Joan García produced a “science fiction” save in a Barcelona shirt against Espanyol, a stop so outrageous Lamine Yamal could only gasp: “Mother of God almighty, what a goalkeeper!”
Yet the player of the year still had to be Lamine Yamal. Twenty-four goals, 11 assists in all competitions, and a run of form that dragged Barcelona clear when the race threatened to tighten. “I would like to be everything everyone wants me to be,” he said. The line revealed the weight on his shoulders. His football shrugged it off.
By the end, the team of the season wrote itself: Joan García in goal; Marcos Llorente, Florian Lejeune, David Affengruber and Carlos Romero across the back; Fermín López, Luis Milla and Pablo Fornals in midfield; Lamine Yamal, Vedat Muriqi and Alberto Moleiro up front.
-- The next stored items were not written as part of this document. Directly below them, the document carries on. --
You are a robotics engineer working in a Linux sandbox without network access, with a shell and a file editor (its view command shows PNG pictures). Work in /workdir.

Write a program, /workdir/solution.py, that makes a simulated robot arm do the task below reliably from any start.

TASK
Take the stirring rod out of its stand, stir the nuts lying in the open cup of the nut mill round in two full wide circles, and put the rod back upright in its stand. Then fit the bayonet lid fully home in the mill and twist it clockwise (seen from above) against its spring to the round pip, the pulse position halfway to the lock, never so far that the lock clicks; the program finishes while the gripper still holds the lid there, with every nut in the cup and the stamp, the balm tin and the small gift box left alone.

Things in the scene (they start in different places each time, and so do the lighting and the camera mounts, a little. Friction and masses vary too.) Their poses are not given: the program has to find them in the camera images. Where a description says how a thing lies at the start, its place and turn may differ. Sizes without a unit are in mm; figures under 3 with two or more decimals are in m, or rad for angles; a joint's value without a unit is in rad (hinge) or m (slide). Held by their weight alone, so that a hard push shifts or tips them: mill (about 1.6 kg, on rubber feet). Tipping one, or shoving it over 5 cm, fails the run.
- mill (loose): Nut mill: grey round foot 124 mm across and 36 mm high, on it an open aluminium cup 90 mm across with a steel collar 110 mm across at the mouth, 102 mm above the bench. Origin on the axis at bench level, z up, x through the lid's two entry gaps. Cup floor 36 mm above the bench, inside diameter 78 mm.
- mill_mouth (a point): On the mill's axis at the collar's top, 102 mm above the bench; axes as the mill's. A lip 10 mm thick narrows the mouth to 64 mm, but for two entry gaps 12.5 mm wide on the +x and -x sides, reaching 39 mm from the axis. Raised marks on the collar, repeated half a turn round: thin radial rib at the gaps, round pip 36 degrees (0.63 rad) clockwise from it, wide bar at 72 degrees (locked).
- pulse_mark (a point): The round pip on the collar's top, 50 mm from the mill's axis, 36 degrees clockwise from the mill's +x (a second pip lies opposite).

A bench full of names – Pedri, Oyarzabal, Mbappé, Griezmann, Espí and more – underlined the depth of talent scattered across Spain.
A season that began with a teenager in a No 10 shirt announcing himself to the league ended with that same teenager lifting a trophy, clutching a flag and carrying a club. The question now is not whether he belongs among the names on that shirt. It’s how far he can drag Barcelona – and La Liga – in the years to come.